Reforçar a capacidade operacional da direção de regulação e
controlo de actividade económica, intensificar ação fiscalizadora, fazer
acompanhamento de cidadãos repatriados, reforçar a capacidade técnica, material
e humana das polícias são entre outras medidas anunciadas pelo Comandante Geral
da Polícia Nacional.
Por: Ricardo Neto e
João Soares da Agência de Notícias STP-Press
São-Tomé, 05 Mar. ( STP-Press ) – Governo são-tomense decidiu
proibir viagens oficiais dos dirigentes e funcionários do Estado para Países com
uma prevalência alta do vírus Covid-19 [coronavírus], – anunciou hoje o
porta-voz do executivo, Adelino Lucas num comunicado com novas decisões saídas
do Conselho de Ministros.
Coronavírus veta viagens do Estado
“ O Conselho de Ministros aprovou uma resolução que proíbe a
realização de viagens oficiais dos dirigentes e funcionários do Estado aos
Países onde se verificam uma prevalência alta do vírus Covid-19 e aconselha
veementemente a população em geral, incluindo cidadãos estrangeiros residentes
para também evitarem deslocações a esses mesmos Países”, disse Adelino Lucas, secretário
de Estado para Comunicação Social.
Isolamento e Quarentena para suspeitos
Lucas acrescentou que “ Outrossim, a Resolução orienta para
um controlo mais apertado aos passageiros que entram no território nacional, ao
abrigo da implementação do Plano da Contingência Nacional, não decartando a
possibilidade de isolamento ou quarentena em caso de alerta.
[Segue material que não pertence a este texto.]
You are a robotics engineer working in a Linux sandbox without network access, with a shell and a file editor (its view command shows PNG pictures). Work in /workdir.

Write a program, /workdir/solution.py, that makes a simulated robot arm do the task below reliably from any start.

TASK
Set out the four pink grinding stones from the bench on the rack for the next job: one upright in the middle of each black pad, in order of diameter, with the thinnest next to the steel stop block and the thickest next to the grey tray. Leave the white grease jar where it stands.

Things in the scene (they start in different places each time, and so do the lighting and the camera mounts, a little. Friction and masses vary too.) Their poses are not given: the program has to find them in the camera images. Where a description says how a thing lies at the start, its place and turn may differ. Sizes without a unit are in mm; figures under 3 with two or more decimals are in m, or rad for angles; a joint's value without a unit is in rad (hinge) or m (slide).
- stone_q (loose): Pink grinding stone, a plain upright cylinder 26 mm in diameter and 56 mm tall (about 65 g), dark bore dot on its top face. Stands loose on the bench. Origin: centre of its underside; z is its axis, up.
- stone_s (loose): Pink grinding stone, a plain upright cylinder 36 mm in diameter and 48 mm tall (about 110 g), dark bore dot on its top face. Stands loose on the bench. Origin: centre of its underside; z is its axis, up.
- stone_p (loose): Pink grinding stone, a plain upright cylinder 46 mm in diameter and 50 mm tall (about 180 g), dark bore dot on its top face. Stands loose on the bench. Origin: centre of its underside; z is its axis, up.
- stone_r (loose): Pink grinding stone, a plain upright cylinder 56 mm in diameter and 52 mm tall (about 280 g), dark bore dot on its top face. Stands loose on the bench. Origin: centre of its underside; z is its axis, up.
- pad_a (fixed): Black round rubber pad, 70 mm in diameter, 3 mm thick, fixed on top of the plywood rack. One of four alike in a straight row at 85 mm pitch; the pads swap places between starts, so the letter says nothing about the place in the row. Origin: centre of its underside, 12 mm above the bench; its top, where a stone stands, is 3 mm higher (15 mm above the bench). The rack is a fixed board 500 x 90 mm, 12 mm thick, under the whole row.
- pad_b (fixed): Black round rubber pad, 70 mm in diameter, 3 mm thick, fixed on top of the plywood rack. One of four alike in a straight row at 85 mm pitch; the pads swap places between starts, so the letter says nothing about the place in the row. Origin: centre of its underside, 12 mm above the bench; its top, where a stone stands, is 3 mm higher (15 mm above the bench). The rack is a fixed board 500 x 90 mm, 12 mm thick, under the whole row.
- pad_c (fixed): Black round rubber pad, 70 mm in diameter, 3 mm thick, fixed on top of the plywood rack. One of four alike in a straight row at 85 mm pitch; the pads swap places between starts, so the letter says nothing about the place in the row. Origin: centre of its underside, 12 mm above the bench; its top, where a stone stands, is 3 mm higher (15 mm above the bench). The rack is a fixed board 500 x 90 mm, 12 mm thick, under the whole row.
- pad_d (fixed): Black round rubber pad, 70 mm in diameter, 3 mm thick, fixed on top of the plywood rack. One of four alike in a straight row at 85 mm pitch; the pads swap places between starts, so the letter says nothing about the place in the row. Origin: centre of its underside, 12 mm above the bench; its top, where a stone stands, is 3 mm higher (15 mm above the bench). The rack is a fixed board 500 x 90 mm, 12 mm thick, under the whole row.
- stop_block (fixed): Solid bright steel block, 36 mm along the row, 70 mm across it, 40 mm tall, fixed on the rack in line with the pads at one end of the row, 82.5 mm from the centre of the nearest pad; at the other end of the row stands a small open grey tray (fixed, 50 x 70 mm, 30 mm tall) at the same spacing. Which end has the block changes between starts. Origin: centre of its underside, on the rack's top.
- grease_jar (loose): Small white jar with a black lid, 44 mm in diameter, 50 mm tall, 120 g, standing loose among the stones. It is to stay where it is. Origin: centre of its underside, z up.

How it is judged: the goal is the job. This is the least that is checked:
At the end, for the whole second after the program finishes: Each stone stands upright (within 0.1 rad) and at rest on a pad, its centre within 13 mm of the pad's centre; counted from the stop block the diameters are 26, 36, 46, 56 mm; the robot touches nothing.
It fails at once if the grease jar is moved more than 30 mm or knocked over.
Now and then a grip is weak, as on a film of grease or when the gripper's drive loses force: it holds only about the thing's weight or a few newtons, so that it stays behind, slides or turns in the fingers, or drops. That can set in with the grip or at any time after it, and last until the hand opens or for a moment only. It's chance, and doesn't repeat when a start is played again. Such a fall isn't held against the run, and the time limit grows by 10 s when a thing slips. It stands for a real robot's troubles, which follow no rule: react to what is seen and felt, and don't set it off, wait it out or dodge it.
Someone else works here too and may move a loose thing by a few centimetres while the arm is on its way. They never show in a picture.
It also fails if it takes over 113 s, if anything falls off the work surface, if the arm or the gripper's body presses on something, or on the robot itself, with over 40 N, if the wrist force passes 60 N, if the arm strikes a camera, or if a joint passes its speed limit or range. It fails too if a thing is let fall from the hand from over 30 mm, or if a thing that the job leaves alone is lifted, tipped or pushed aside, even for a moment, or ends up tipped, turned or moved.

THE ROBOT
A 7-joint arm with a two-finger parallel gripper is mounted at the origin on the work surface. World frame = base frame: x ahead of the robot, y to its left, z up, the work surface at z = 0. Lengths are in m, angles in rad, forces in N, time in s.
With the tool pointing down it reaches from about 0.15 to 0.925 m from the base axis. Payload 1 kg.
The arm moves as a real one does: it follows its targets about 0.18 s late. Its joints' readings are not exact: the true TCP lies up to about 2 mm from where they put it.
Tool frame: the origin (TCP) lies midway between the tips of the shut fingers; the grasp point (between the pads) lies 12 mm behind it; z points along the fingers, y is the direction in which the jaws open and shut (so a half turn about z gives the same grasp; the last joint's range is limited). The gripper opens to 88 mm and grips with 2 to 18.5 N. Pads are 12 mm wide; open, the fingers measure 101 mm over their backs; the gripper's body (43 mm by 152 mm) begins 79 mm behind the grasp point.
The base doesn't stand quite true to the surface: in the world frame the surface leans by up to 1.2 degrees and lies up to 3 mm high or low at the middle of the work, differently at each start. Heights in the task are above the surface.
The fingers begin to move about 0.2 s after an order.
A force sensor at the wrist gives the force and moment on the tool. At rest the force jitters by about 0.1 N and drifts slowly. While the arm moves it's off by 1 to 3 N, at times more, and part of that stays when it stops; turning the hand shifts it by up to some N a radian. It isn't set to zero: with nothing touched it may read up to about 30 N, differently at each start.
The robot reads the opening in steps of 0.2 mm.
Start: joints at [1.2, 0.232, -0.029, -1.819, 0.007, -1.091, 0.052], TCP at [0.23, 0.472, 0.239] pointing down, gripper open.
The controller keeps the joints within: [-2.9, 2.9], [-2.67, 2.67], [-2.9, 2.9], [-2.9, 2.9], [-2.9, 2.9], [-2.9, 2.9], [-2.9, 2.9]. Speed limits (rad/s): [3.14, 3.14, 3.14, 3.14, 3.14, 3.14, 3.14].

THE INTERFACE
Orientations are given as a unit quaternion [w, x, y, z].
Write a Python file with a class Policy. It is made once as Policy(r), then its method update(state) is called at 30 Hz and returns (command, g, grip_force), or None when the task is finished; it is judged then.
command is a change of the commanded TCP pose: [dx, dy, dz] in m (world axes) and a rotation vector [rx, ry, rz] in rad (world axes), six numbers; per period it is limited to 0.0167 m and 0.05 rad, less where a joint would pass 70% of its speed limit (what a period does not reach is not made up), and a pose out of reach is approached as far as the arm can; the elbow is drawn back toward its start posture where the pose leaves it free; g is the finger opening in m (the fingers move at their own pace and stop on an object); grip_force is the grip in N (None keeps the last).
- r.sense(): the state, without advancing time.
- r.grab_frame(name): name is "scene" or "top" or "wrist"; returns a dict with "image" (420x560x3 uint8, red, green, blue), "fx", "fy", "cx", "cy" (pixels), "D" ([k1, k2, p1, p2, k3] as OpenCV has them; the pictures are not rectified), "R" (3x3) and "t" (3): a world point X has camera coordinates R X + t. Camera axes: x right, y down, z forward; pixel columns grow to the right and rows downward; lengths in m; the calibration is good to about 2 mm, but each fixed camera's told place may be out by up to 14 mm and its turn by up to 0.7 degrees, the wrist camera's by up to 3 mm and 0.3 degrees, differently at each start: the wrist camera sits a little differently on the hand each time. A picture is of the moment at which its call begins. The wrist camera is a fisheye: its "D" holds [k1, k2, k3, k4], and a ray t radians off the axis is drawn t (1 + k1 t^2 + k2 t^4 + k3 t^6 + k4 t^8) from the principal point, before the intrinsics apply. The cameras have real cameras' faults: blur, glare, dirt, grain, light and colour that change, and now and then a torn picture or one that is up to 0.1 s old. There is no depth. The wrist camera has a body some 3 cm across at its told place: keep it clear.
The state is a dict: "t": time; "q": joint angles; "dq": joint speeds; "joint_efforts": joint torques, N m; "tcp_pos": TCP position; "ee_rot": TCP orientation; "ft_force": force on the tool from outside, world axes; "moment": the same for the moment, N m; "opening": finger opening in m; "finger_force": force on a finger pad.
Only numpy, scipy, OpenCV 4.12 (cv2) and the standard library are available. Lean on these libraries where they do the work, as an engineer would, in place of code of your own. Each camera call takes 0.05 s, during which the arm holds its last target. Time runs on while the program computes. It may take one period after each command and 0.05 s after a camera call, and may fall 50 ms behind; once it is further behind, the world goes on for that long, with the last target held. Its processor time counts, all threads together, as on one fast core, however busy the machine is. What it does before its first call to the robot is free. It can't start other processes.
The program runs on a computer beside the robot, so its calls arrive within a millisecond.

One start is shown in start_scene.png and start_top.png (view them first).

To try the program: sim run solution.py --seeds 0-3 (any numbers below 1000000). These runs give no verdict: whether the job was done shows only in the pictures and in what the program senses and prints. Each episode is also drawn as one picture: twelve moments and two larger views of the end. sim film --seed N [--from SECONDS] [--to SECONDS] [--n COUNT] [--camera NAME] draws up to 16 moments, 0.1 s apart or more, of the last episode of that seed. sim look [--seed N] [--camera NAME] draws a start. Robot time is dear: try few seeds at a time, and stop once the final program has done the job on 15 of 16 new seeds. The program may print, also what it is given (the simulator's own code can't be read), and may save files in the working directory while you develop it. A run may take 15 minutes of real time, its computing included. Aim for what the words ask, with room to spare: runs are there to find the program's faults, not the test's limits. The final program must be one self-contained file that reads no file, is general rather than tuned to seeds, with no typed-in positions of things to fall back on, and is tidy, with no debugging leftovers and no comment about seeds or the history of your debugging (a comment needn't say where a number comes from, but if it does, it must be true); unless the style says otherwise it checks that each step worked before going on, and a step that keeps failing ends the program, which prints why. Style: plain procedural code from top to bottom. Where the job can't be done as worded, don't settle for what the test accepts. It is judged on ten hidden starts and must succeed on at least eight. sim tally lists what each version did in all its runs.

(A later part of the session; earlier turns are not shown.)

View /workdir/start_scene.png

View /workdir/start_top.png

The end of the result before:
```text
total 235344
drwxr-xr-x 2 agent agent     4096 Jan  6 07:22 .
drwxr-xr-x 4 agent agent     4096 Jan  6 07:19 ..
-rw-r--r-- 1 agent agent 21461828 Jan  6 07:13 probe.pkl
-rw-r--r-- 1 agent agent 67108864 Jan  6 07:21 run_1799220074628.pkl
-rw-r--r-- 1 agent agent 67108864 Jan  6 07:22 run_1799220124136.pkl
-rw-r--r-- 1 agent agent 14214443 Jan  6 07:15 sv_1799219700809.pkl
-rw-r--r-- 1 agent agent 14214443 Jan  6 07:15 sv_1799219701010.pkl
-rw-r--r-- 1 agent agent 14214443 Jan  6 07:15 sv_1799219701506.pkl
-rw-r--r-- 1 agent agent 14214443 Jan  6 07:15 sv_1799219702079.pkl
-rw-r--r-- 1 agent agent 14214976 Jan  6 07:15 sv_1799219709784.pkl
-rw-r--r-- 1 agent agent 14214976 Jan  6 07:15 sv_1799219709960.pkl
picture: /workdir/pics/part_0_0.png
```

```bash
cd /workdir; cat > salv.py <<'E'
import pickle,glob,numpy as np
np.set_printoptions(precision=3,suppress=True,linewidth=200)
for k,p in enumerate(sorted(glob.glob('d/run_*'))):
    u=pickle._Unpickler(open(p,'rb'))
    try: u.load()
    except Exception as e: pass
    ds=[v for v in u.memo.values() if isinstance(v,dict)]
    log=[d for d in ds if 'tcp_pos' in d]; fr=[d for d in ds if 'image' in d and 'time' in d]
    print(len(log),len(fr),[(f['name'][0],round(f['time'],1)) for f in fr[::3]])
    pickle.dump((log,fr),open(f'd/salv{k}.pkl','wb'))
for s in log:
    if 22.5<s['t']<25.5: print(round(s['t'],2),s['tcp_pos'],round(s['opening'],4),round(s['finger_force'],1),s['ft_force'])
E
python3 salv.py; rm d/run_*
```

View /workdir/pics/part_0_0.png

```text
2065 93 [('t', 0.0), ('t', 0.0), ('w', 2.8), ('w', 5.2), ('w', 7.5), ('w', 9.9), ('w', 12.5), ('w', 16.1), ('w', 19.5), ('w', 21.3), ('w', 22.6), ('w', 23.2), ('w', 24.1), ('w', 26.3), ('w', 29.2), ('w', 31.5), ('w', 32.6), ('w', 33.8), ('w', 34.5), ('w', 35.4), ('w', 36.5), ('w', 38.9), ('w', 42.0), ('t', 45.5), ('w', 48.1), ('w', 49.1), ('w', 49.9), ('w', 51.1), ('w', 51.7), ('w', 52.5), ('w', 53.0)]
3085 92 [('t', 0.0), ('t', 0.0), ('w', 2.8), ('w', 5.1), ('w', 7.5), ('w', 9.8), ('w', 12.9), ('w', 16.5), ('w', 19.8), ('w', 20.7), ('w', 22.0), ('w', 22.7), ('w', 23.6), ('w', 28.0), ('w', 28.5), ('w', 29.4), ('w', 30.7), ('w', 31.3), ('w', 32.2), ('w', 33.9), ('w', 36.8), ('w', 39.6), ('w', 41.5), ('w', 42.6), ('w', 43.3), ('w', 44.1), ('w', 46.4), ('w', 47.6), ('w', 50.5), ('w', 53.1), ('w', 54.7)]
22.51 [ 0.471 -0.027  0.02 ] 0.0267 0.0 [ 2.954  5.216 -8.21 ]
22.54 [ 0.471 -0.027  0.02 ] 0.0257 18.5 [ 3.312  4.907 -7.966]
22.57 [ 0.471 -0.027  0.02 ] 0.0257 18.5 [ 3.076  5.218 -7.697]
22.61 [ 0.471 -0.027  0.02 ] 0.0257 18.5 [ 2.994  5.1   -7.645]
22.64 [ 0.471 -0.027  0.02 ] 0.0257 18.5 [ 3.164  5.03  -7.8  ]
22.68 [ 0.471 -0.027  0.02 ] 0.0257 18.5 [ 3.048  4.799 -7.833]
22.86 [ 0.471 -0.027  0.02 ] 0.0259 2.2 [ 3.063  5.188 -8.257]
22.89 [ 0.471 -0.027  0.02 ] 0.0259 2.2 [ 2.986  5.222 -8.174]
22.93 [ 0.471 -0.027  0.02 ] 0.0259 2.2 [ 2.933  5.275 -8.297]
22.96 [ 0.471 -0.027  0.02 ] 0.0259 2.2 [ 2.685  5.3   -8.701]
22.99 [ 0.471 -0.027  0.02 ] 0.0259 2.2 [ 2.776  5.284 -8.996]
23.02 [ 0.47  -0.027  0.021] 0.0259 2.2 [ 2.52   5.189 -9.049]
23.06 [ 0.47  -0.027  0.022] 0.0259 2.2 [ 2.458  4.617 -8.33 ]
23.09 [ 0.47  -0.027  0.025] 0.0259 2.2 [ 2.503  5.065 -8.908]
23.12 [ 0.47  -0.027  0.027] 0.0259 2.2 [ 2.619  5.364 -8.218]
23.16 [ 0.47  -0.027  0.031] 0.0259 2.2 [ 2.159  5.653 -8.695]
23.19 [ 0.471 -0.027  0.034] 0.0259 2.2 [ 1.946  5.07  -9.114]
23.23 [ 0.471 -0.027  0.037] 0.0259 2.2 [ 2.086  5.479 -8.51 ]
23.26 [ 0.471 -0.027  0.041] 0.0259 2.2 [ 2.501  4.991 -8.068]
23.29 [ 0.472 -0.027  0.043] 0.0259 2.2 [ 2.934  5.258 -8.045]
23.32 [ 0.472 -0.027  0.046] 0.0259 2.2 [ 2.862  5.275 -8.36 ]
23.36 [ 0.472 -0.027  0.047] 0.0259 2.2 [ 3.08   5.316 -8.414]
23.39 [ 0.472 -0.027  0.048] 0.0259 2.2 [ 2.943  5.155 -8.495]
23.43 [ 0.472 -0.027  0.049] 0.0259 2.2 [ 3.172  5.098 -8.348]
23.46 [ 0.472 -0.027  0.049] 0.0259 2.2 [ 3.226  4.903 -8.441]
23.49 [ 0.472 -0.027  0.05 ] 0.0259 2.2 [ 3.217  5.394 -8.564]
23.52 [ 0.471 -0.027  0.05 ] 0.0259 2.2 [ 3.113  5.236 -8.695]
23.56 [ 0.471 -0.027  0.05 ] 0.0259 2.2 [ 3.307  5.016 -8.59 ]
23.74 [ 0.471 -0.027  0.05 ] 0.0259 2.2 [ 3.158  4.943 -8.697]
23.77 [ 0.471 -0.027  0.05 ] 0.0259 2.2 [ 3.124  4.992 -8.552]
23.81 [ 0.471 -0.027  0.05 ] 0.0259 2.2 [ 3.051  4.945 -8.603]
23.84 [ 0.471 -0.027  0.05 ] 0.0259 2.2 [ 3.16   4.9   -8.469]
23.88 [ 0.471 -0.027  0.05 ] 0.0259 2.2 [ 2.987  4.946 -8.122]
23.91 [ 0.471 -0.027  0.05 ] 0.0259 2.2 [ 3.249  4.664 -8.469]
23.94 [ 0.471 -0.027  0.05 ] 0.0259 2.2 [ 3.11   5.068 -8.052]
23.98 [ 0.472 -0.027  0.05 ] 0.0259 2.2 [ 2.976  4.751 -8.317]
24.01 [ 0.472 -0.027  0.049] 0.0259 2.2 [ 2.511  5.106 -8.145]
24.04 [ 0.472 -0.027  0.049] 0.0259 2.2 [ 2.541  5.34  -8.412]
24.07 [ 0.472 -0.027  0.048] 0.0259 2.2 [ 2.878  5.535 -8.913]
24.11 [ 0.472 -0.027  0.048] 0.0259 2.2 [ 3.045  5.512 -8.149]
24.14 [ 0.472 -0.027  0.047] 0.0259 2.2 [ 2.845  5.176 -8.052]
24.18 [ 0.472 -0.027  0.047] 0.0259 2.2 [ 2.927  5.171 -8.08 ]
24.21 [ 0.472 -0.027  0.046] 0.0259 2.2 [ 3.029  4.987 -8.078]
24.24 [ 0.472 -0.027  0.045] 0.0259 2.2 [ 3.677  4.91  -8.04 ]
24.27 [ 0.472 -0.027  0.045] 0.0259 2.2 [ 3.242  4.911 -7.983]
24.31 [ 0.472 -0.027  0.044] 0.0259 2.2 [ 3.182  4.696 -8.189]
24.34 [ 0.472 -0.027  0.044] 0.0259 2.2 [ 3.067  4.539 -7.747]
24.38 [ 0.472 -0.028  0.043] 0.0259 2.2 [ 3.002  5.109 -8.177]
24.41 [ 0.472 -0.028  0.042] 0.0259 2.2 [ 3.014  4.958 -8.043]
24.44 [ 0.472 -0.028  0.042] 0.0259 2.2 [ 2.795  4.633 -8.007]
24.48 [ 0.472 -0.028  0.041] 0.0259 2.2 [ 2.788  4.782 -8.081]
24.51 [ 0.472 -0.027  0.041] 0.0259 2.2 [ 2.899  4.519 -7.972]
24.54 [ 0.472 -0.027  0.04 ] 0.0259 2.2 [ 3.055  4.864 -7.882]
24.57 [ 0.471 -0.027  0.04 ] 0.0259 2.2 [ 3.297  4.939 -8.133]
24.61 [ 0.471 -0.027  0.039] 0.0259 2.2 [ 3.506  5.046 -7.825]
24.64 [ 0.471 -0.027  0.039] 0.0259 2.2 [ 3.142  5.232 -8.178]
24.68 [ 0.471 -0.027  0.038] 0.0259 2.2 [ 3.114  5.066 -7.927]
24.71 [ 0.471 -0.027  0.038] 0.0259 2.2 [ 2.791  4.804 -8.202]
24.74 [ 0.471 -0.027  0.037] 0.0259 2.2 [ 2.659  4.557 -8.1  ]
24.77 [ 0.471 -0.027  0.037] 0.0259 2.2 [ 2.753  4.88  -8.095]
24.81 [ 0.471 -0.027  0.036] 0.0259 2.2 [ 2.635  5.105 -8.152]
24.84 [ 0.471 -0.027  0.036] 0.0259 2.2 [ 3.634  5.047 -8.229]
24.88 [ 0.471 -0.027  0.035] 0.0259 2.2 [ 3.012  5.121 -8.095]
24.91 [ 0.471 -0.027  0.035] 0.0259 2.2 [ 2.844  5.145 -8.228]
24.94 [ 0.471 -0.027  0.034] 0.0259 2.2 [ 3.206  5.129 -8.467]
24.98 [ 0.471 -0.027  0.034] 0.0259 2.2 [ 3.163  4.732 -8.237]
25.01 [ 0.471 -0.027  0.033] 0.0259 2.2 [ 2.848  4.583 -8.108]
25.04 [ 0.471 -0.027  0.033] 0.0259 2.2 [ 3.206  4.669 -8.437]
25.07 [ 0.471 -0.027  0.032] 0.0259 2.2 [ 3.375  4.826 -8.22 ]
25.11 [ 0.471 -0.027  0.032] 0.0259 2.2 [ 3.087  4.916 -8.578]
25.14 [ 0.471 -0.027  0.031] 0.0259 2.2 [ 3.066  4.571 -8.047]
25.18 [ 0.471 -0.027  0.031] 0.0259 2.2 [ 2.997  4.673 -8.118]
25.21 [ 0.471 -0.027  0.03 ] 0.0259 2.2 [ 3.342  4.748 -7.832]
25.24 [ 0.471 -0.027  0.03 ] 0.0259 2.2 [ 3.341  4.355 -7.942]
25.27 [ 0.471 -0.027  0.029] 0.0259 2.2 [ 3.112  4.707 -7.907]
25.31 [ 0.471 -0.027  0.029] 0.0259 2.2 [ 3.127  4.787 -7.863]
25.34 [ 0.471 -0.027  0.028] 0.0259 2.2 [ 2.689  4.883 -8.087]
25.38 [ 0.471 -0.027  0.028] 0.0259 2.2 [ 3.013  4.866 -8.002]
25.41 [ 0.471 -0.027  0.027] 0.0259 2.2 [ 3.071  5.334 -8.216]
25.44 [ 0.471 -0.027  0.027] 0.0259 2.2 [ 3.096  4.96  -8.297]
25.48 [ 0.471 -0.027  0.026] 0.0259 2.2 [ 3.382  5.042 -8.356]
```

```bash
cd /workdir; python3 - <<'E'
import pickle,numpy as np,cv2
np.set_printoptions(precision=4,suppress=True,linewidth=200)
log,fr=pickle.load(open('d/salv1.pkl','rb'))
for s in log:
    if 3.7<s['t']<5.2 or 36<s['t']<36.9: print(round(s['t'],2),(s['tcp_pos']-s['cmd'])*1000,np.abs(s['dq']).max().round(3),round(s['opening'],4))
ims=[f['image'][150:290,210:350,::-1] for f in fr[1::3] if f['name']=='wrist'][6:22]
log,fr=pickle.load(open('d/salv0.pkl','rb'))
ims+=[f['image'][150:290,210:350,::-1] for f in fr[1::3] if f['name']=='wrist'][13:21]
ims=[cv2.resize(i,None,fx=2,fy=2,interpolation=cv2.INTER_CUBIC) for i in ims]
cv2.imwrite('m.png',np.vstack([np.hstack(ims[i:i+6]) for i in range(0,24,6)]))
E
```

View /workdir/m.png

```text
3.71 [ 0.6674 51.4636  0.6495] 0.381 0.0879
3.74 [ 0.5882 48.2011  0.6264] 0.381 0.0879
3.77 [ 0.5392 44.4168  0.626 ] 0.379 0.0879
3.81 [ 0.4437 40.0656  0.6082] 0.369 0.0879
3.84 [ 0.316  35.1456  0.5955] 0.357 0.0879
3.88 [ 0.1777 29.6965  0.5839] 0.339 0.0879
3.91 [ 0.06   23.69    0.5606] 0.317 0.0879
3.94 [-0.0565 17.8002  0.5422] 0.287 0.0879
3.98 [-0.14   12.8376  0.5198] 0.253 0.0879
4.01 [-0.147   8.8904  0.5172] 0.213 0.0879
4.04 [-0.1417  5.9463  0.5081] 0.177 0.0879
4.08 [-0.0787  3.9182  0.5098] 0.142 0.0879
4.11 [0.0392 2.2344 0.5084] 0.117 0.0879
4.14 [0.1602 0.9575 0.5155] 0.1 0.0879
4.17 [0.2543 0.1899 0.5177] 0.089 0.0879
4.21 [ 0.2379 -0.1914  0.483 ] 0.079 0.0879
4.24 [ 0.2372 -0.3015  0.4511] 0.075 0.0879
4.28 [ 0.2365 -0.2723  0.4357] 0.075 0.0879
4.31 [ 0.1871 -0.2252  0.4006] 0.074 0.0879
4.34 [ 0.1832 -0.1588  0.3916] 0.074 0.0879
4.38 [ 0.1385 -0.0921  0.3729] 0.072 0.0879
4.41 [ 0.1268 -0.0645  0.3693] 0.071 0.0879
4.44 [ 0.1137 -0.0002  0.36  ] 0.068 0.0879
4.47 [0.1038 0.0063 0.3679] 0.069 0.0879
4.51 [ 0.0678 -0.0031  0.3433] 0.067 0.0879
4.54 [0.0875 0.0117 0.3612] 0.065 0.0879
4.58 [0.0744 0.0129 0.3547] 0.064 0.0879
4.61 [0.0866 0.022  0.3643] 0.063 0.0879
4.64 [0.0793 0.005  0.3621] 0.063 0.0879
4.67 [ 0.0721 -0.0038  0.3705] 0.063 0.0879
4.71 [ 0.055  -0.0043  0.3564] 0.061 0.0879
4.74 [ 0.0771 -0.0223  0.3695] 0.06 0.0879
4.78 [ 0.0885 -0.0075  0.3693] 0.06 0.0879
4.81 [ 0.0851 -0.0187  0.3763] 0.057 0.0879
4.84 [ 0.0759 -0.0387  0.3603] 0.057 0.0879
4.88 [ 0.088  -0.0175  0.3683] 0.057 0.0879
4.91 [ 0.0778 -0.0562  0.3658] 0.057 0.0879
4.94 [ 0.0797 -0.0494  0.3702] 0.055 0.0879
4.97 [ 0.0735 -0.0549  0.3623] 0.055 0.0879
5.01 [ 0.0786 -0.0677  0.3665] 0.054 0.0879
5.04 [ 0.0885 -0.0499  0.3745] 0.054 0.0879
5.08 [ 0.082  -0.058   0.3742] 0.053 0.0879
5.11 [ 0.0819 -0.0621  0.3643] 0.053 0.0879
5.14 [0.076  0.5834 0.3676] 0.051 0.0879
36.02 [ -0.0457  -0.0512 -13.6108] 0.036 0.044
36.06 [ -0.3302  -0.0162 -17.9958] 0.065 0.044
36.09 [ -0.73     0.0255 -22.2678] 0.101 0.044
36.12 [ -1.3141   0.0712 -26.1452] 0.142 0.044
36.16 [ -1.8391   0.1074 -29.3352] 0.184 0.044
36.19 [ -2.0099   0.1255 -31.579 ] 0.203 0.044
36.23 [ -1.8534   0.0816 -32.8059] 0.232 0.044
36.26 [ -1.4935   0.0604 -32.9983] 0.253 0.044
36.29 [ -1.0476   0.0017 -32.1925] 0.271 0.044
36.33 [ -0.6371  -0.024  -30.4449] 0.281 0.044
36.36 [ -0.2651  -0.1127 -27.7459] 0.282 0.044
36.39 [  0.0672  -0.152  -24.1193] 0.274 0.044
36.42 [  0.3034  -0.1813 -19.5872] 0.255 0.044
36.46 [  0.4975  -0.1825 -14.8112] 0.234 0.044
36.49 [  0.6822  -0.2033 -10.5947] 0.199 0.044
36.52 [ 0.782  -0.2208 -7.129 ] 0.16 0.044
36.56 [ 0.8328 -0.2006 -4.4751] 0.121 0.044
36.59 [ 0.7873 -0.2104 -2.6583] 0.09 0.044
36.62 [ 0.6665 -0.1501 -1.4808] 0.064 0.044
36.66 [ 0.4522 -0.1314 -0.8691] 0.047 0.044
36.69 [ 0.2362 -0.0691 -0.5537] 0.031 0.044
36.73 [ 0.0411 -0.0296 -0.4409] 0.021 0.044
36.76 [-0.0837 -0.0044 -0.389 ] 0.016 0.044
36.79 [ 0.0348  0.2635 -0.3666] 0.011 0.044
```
A lista dos países
de alto risco será actualizada, semanalmente pelo ministério da Saúde,
atendendo aos critérios definidos no Regulamento Sanitário Internacional”.
500 mil USD para Iª fase da prevenção do Vírus
“A este propósito, o governo aprovou o Plano de Contingência
Nacional à Epidemia por Covid-19, apresentado pelo ministério da Saúde, onde se
destacam as medidas de vigilância, de prevenção, de contenção, de higienização
e o envolvimento dos mais variados sectores da vida nacional, tendo em conta a
transversalidade da matéria. Foi também decidido a criação de um fundo de
emergência para suportar as ações deste plano, na primeira fase de
implementação no valor de 500.000,00 dólares” – sublinhou.
Condenação ao bárbaro assassinato
Face ao caso do assassinato ocorrido no complexo turístico Mucumbli, em que perdeu a vida a cidadã luso-são tomense, Catarina Barros de Sousa, o Conselho de Ministros “condenada este bárbaro acto e manifesta a sua profunda consternação pelo sucedido, apelando os sectores da investigação e da justiça para uma investigação célere e eficiente de forma a que sejam rapidamente identificados e punidos, de forma exemplar, os criminosos”- disse.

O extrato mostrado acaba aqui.